GAINESVILLE, Fla. (AP) - A Gainesville doctor surrendered this week after she was charged with more than 200 counts of health care fraud for allegedly charging the government full price for prescription drugs, even though she was giving patients cheaper drugs not approved by the Food and Drug Administration.
U.S. Attorney’s officials said Ona Colasante, 57, turned herself in Tuesday after being indicted by a grand jury.
Colasante “misleadingly” billed Medicare, Medicaid, and Blue Cross Blue Shield of Florida for medical tests, including colonoscopies, X-rays, and hearing tests that patients didn’t need. She also billed for substance abuse counseling, smoking cessation and other treatments that patients never received, authorities said.
She used that money to buy less expensive non-FDA-approved drugs and devices online from Canada and other countries, including mislabeled birth control devices and osteoporosis drugs, according to the indictment.
The doctor then charged the government for administering those drugs, according to the indictment. Officials said Colasante gave the drugs to patients without their knowledge or consent.
A message left for her attorney was not immediately returned Thursday.

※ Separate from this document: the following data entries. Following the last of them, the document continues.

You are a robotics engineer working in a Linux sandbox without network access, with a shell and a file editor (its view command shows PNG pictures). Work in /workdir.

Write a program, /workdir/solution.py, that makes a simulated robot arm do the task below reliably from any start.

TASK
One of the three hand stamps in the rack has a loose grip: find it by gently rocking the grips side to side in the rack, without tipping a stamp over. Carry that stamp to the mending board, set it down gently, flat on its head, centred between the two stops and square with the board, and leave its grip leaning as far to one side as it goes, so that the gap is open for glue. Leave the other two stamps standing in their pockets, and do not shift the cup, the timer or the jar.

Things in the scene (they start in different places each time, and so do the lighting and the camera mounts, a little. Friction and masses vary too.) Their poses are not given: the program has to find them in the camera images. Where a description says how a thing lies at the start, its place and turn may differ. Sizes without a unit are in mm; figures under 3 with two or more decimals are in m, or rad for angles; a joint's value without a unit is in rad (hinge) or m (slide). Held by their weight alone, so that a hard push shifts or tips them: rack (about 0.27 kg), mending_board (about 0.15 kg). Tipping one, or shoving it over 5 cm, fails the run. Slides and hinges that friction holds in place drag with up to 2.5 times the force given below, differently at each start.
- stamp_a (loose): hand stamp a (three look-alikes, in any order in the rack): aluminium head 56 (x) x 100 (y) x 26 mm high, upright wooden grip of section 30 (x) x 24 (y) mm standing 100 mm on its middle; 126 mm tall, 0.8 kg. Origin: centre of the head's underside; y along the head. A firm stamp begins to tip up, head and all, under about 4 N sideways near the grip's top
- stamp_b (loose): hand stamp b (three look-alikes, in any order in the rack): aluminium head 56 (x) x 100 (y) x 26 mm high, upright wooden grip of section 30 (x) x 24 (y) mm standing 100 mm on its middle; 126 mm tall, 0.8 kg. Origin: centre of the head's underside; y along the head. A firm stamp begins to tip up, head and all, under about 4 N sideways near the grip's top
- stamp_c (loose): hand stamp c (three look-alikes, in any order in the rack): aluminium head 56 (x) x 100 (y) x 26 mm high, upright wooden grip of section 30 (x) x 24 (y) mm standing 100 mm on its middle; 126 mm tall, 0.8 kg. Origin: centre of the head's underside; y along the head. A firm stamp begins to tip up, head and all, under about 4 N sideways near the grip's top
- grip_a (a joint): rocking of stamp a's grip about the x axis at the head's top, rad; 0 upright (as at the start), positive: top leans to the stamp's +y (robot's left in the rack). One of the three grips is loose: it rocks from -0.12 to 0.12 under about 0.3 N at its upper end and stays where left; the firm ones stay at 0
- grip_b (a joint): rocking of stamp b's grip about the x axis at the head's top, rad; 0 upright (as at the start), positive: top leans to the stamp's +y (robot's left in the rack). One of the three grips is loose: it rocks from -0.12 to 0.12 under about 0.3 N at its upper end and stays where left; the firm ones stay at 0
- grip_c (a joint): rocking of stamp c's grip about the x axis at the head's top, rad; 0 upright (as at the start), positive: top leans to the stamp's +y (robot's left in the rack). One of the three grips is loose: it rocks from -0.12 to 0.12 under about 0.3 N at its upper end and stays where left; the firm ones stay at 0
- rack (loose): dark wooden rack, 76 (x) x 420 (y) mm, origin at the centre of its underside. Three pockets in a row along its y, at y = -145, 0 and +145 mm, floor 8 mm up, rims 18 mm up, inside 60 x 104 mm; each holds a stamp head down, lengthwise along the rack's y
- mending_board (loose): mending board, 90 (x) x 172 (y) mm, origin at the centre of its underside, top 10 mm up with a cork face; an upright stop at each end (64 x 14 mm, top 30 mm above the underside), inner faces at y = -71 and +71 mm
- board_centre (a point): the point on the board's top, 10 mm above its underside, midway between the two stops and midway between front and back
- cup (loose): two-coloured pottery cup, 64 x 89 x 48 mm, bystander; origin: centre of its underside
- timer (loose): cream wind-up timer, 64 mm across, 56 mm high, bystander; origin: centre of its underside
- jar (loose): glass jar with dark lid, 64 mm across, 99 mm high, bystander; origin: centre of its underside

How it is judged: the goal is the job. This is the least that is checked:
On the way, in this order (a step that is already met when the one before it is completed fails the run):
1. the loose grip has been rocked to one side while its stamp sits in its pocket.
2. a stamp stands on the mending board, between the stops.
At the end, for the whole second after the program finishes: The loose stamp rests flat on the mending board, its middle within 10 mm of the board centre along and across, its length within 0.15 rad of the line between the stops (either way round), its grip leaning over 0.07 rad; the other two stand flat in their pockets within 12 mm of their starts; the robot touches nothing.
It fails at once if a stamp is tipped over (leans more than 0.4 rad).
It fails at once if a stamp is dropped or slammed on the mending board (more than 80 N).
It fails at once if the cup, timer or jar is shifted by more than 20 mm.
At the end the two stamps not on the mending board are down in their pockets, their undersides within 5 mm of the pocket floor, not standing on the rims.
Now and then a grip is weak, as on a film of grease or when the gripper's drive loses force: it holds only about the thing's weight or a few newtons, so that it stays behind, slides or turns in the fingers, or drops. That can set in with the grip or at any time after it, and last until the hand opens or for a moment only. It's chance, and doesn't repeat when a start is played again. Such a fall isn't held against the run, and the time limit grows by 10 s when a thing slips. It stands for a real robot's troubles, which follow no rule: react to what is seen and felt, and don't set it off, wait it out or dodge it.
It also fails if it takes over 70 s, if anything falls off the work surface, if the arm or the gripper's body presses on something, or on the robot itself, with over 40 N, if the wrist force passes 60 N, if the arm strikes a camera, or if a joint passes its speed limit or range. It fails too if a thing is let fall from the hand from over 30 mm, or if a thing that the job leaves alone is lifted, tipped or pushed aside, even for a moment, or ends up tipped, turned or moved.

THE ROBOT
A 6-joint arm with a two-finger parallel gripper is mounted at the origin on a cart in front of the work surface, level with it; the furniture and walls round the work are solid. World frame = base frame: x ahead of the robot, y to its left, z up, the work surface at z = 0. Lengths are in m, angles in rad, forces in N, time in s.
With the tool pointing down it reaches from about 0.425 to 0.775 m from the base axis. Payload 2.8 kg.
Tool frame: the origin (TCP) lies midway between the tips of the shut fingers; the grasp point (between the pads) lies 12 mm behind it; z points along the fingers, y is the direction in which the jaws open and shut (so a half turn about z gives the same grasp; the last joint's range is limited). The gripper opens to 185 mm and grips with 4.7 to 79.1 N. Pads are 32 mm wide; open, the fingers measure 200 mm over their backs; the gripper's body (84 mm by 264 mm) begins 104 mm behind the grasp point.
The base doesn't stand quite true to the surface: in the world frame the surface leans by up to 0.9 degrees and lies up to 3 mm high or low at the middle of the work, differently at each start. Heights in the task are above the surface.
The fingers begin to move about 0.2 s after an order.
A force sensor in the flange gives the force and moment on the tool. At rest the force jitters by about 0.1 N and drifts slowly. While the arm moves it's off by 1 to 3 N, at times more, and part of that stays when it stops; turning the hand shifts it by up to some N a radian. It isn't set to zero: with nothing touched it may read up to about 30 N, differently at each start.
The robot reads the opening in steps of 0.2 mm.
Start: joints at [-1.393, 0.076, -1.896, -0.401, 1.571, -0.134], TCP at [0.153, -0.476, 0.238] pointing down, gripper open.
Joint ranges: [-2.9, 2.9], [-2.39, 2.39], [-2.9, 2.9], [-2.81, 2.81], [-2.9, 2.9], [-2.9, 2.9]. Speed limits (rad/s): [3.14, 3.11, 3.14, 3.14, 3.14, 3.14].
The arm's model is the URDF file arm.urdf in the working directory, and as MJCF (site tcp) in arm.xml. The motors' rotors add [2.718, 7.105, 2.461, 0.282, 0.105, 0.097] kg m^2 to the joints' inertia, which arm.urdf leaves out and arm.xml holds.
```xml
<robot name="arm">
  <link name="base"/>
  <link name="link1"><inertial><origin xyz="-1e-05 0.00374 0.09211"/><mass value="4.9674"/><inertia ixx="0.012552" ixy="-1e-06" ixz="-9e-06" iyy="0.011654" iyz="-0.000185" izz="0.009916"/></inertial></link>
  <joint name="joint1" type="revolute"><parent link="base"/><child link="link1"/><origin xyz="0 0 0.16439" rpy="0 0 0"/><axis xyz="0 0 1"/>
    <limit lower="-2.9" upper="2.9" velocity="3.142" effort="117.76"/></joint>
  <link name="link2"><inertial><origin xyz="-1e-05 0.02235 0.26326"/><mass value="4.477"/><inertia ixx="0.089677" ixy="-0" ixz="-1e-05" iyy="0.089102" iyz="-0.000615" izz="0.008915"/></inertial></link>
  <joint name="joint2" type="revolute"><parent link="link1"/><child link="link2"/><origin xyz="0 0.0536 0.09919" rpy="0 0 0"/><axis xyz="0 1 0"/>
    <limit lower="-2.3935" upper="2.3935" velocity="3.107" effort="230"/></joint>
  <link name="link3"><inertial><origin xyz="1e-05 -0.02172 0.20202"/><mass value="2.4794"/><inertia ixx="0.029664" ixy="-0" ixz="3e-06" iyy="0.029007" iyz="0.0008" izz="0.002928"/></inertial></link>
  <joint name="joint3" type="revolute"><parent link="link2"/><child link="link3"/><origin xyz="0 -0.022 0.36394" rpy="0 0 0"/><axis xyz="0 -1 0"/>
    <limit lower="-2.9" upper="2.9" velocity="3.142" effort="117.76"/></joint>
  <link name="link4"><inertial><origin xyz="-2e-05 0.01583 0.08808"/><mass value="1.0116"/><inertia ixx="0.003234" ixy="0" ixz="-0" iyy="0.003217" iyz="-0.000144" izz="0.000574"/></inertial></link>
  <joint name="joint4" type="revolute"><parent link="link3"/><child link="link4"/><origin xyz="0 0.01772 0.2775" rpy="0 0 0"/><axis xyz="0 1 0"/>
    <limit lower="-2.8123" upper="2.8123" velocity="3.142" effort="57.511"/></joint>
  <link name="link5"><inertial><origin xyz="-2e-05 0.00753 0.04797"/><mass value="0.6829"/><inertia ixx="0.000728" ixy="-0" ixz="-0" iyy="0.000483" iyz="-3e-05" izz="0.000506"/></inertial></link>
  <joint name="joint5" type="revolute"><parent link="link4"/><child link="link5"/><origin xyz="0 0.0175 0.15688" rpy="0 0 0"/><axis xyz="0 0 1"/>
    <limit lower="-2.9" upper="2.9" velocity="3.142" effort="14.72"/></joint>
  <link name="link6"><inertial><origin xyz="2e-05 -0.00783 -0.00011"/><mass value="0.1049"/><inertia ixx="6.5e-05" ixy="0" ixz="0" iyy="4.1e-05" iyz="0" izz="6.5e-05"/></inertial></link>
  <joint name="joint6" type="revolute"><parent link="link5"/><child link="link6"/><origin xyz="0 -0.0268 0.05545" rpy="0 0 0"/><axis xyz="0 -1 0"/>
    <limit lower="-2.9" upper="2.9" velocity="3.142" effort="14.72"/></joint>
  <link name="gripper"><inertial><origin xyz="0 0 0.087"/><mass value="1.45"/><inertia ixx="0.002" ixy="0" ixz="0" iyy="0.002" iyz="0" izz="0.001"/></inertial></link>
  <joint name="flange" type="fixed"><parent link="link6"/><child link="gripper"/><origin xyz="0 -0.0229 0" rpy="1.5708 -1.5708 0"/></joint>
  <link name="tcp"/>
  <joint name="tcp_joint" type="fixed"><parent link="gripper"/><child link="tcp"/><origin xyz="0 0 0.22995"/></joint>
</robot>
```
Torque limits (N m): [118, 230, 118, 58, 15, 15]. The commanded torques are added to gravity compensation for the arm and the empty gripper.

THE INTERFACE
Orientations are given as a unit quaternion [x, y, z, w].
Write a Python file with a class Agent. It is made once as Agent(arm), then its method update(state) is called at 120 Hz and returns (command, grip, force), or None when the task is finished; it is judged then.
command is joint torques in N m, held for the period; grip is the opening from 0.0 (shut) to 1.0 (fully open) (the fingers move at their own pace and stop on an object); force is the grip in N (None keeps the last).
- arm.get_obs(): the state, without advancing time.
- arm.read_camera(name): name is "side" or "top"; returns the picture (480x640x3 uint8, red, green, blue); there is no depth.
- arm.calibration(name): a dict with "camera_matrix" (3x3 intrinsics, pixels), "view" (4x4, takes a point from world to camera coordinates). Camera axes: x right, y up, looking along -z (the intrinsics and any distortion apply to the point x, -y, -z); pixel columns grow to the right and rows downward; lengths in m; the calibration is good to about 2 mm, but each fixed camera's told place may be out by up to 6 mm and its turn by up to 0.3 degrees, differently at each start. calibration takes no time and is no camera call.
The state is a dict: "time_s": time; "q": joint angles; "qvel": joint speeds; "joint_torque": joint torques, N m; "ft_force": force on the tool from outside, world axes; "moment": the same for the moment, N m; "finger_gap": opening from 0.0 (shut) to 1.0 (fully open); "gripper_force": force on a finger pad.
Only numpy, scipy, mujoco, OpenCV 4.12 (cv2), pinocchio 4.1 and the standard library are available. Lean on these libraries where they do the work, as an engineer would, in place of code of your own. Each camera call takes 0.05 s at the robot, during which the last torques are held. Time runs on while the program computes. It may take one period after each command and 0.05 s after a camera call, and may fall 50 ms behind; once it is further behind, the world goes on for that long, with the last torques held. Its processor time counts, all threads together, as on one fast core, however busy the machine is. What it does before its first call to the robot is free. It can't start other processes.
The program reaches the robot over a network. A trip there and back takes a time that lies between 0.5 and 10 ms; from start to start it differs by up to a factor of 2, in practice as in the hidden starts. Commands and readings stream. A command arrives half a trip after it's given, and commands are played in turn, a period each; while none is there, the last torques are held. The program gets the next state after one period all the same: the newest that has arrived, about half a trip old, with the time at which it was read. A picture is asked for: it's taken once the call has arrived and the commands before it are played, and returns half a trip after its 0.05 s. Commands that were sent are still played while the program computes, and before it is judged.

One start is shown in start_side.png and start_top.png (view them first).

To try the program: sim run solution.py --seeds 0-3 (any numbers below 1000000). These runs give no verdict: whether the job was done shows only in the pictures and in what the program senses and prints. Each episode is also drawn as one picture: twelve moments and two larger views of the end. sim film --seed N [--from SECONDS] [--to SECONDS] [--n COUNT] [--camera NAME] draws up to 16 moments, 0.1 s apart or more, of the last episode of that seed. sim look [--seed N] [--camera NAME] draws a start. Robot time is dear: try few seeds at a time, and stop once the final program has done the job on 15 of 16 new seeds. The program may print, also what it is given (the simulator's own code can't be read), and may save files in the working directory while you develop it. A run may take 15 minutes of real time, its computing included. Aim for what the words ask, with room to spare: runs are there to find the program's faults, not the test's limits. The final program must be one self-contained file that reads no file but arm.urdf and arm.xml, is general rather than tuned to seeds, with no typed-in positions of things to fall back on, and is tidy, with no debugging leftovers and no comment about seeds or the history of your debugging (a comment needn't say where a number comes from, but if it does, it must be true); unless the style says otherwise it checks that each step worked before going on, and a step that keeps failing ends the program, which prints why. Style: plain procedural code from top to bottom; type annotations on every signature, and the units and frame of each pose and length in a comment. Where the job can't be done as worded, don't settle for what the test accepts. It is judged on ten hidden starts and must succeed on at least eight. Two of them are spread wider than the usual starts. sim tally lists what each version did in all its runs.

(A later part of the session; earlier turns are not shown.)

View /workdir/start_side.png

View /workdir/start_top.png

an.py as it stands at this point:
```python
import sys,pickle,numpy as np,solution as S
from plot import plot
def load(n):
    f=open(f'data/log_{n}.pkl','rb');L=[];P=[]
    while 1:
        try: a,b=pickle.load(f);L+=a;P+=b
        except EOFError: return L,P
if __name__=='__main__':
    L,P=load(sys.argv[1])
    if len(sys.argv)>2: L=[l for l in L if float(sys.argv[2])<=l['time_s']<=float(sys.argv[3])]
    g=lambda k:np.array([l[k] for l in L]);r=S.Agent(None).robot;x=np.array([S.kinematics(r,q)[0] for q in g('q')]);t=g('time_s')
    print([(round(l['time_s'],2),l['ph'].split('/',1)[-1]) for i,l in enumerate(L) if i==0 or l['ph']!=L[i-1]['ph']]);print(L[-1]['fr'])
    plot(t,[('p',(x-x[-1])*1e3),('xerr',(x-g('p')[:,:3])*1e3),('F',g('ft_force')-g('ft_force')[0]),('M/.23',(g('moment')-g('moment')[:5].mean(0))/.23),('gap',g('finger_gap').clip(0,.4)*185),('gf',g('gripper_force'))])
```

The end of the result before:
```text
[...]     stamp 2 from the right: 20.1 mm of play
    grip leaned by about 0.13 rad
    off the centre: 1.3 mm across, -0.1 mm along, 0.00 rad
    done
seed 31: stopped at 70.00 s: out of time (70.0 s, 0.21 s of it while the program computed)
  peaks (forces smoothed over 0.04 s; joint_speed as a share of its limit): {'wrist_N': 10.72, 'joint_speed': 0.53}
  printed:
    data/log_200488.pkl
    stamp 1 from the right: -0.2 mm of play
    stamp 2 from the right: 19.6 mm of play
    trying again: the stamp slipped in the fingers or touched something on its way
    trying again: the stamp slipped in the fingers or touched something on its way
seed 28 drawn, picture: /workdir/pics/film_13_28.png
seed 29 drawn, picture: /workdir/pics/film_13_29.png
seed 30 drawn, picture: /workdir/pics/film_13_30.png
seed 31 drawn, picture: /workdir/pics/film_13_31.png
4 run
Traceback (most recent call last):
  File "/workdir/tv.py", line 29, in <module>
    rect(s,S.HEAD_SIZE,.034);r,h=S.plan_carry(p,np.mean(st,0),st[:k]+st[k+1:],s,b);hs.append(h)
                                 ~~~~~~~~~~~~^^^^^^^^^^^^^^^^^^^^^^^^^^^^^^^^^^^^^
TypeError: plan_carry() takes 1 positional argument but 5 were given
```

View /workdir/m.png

Her case is unusual in that authorities usually target high dollar scams. The indictment did not include how much the doctor allegedly billed the government programs for. But her practice billed Medicare for a relatively low dollar amount in 2012, according to federal health officials. She billed just over $55,000 compared to the state’s top two billers, a West Palm Beach ophthalmologist who billed nearly $21 million and an Ocala cardiologist who billed $18 million.
In a January blog post, the doctor details how she was forced to close her practice after the FBI raided her office in 2011 and that her bank account had been frozen. In the blogs, she says she has no idea why prosecutors were targeting her, expressing that her case has been in limbo for years.
“The power of the government - the power of one prosecutor - to destroy a person’s world, a profession built up over decades,” she writes.
A trial is set for June. If convicted, she faces 10 years in prison for each of the health care fraud counts.